The Brain Prize Lecture, Founded by Lundbeck Foundation
Brainstem circuits for locomotion in the healthy and diseased brain
About the lecture:
Locomotion is a universal motor behaviour that is expressed as the output of many integrated brain functions. Locomotion is organised at several levels of the nervous system, with brainstem circuits acting as the gate between brain areas regulating innate, emotional, or motivational locomotion and executing spinal motor circuits. To be executed, locomotion requires dynamic initiation and termination and appropriate directionally.
This lecture will focus on recent advances that have elucidated the functional organisation of brainstem motor circuits in mammals needed to perform these roles. It will show that designated command pathways in the brainstem control the episodic expression of locomotion and that directionality of locomotion is controlled by activity in discrete brainstem circuits. The lecture will also show how these brainstem circuits are linked to higher brain centres and how locomotor disturbances following e.g. basal ganglia disorders affect these circuits and may be alleviated by targeted manipulation brainstem command pathways.
About the speaker:
Ole Kiehn, Professor MD, Dr.Sci – Department of Neuroscience, University of Copenhagen, Denmark and Department of Neuroscience, Karolinska Institutet, Sweden.

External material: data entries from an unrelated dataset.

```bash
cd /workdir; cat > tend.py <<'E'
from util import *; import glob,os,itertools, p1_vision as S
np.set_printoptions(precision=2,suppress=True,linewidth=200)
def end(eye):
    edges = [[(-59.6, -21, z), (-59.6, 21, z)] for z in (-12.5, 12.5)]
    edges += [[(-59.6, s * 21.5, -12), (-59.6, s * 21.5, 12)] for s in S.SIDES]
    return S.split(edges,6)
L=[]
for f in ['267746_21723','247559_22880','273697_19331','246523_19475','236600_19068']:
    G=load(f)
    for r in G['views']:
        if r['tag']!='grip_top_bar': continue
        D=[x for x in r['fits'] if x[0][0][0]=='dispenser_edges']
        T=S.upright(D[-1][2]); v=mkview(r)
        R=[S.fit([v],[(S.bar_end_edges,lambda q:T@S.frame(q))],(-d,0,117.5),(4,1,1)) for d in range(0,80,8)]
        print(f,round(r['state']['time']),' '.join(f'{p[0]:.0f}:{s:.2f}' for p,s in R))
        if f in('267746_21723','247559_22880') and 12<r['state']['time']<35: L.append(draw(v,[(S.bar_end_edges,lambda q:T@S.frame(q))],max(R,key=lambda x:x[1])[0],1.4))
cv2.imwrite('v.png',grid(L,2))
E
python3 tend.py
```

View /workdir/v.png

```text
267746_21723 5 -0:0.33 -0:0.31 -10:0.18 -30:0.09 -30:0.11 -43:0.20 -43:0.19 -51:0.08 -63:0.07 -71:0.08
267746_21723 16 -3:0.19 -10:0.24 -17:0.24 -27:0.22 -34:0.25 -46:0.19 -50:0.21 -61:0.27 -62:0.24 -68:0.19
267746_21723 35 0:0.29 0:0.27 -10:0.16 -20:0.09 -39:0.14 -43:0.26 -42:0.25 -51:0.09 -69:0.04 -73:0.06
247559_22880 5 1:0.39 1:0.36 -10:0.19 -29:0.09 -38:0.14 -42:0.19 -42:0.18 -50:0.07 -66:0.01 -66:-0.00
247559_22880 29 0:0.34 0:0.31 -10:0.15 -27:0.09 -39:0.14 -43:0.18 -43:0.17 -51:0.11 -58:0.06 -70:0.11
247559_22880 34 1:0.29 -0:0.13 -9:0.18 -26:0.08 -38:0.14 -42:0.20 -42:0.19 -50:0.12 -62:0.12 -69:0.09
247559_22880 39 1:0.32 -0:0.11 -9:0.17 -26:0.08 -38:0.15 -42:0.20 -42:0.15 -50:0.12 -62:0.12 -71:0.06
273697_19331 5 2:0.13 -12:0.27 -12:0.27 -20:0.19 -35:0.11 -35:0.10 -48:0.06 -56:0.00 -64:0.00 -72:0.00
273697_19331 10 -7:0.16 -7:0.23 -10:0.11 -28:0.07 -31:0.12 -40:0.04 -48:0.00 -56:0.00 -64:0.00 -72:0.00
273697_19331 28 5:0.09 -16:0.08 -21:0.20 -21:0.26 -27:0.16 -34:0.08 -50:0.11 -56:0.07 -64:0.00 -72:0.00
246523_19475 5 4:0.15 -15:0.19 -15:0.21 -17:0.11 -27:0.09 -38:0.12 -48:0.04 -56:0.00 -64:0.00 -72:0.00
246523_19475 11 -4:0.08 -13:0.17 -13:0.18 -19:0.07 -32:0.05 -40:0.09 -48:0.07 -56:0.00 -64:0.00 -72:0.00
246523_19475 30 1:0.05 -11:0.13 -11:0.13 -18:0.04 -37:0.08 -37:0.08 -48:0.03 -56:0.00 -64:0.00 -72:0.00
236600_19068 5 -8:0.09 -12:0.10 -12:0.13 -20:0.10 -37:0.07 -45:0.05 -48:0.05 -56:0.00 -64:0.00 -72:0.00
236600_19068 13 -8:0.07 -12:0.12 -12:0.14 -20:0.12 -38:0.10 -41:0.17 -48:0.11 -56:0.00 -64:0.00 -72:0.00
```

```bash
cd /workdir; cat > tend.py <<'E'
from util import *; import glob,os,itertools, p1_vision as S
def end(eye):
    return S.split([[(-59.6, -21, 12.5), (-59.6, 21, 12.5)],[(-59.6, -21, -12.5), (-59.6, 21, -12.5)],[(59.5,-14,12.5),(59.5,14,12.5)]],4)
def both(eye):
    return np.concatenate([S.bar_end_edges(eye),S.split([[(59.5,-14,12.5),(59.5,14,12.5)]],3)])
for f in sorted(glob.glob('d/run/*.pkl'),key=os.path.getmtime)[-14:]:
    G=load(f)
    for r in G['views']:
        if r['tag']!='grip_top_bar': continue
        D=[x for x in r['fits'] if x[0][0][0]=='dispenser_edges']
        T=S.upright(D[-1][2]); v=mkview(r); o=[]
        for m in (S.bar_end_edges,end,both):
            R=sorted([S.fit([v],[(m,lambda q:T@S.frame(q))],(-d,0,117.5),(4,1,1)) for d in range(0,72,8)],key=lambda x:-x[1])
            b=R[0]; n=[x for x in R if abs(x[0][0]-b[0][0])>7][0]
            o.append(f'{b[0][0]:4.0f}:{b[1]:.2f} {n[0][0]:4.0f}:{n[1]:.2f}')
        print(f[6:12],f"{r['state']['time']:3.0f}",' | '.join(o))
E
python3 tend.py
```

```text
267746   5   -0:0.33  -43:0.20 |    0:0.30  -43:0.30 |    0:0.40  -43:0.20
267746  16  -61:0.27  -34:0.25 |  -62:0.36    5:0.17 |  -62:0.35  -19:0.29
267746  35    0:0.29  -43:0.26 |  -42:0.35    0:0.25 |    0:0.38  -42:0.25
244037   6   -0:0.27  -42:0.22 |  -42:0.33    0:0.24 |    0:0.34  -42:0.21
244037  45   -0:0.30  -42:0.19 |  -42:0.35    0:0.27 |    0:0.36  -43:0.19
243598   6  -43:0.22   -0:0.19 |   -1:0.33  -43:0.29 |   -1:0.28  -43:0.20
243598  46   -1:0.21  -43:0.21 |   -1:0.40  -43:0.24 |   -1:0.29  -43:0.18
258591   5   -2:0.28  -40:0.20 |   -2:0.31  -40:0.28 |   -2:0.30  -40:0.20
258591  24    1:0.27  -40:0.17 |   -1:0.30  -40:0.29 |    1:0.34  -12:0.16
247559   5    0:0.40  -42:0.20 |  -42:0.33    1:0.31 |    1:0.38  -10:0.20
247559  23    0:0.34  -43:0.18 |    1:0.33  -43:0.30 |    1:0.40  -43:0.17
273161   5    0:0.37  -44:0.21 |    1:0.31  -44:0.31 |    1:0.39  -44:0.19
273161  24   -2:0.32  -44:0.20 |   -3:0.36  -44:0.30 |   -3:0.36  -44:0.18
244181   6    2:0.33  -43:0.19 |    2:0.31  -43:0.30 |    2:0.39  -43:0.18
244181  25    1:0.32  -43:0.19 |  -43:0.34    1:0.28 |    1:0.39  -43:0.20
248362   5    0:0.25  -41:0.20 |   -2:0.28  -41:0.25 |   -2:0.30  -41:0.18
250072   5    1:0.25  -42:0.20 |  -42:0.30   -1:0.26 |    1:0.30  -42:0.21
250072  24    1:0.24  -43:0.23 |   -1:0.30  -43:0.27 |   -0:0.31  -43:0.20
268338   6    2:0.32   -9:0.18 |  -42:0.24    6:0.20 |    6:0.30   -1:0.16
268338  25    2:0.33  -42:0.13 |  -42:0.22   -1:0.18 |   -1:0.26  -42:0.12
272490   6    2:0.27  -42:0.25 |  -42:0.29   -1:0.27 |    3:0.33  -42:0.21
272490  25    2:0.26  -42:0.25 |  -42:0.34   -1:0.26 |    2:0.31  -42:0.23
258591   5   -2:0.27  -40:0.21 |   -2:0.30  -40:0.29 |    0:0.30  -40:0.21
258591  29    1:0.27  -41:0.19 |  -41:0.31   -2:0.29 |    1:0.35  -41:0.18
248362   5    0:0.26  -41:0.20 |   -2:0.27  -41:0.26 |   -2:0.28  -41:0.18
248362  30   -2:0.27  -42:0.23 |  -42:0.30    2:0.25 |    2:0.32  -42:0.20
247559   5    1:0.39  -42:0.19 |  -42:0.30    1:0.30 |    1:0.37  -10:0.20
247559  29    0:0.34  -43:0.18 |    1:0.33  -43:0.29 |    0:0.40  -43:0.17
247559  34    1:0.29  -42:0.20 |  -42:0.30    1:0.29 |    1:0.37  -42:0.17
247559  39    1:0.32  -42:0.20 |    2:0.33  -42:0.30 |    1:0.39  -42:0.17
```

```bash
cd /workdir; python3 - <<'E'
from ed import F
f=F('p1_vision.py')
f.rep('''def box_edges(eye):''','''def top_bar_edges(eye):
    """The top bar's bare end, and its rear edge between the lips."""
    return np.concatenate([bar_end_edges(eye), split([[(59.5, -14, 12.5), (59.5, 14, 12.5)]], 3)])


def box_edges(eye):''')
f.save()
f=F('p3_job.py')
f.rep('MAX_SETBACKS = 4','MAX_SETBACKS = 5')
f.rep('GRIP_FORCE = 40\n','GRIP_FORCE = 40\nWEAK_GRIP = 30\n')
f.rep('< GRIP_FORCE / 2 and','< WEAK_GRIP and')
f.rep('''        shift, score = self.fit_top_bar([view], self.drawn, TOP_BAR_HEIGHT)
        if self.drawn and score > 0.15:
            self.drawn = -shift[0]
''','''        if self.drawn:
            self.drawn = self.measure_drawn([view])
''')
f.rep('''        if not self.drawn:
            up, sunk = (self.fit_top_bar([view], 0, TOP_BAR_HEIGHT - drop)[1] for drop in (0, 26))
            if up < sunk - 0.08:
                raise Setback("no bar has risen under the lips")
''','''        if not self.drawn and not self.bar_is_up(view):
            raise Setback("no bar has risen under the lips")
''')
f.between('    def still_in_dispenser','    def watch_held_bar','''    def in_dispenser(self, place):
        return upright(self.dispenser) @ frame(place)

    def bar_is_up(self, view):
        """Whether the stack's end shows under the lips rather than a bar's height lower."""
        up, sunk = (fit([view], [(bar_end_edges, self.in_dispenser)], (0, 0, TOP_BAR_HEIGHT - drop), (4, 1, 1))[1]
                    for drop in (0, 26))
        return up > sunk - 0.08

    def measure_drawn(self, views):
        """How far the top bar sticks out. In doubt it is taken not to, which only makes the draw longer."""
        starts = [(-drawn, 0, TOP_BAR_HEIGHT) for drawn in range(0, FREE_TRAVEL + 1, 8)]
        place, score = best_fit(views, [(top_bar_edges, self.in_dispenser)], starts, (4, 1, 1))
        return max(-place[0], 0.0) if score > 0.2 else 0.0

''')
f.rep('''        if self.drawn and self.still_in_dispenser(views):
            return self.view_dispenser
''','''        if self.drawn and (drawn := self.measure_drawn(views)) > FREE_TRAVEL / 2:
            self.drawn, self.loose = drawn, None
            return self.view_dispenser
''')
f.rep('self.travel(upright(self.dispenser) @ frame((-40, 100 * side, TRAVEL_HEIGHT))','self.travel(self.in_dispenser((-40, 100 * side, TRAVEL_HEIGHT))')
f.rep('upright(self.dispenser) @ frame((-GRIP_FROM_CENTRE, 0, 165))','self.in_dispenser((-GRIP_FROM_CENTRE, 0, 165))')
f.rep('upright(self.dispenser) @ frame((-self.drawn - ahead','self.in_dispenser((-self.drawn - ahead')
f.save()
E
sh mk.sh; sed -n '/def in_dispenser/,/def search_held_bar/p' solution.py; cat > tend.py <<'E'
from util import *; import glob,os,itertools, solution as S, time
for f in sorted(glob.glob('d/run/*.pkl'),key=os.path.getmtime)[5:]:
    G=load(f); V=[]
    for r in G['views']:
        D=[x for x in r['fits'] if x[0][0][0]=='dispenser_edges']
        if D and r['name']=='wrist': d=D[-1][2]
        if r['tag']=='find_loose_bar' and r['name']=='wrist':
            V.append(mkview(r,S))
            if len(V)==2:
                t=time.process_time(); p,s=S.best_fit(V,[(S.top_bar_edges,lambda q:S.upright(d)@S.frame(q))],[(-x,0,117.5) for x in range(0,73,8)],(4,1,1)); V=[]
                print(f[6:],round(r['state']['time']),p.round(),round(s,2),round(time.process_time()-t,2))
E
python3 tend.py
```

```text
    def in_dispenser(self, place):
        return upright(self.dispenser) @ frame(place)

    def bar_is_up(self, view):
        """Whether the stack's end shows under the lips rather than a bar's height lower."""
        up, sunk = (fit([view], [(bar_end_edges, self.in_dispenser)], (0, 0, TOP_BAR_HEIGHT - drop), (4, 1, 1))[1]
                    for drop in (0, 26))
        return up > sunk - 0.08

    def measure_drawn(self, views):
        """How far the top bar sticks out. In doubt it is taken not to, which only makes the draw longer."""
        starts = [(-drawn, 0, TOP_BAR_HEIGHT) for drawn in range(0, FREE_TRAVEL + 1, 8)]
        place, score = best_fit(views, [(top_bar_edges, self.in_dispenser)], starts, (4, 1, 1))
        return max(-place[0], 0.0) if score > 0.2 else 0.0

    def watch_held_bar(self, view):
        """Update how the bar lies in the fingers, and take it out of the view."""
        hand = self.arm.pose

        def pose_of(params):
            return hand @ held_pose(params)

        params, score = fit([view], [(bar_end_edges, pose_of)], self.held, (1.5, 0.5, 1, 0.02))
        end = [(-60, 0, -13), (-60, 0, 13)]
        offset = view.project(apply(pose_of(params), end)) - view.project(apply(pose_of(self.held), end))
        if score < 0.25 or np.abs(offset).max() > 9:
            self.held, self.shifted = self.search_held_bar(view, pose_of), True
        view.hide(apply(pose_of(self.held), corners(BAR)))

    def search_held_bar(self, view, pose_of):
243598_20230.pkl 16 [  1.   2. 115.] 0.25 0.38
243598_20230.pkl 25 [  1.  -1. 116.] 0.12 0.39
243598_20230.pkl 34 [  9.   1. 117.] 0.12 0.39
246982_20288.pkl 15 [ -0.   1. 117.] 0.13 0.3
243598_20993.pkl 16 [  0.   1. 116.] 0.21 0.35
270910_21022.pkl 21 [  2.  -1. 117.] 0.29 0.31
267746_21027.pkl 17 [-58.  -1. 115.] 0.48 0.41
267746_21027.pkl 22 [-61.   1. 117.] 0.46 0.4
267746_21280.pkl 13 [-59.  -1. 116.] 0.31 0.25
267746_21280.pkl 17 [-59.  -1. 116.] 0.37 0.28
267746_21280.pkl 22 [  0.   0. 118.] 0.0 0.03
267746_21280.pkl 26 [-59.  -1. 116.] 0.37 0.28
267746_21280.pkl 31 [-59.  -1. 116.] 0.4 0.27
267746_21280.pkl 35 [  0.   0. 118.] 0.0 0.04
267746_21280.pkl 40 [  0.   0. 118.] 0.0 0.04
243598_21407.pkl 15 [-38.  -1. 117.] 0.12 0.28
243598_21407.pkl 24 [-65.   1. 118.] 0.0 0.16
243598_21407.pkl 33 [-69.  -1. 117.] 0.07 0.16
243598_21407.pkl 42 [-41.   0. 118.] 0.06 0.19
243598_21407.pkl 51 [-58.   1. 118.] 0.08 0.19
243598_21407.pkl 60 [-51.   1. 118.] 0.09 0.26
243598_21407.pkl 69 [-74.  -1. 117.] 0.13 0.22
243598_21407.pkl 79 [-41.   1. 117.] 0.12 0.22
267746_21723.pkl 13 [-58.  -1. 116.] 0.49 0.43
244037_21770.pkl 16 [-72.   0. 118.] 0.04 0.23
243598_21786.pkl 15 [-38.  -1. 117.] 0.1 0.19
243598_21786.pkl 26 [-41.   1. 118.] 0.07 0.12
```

Kiehn has been appointed FENS President Elect 2024-2026.
Kiehn has published over 120 original papers and reviews and his work has been reported in scientific journals, including Nature, Science, Cell, Nature Neuroscience, Neuron, PNAS, Nature Reviews Neuroscience among others. Kiehn’s work has elucidated the functional organisation of neuronal circuits controlling movement.
In his initial work, he showed that vertebrate motor neurons can express transmitter-modulated plateau potentials. His continued work has shown an involvement of plateaux in disturbed motor symptoms seen after spinal cord injury. Using molecular mouse genetic, electrophysiology and behavioural studies he has revealed the key cellular organisation of spinal locomotor networks and was able to functionally discover and link specific neuronal populations in the spinal cord to the ability to produce the alternating movements between limbs during locomotion and to set the rhythm of locomotion.
Kiehn has also discovered specific populations of excitatory brainstem neurons that mediate the episodic control of locomotion: the start and stop of locomotion as well as turning. These studies unravel the communication pathway between the brain and the spinal cord needed to control the expression of locomotion.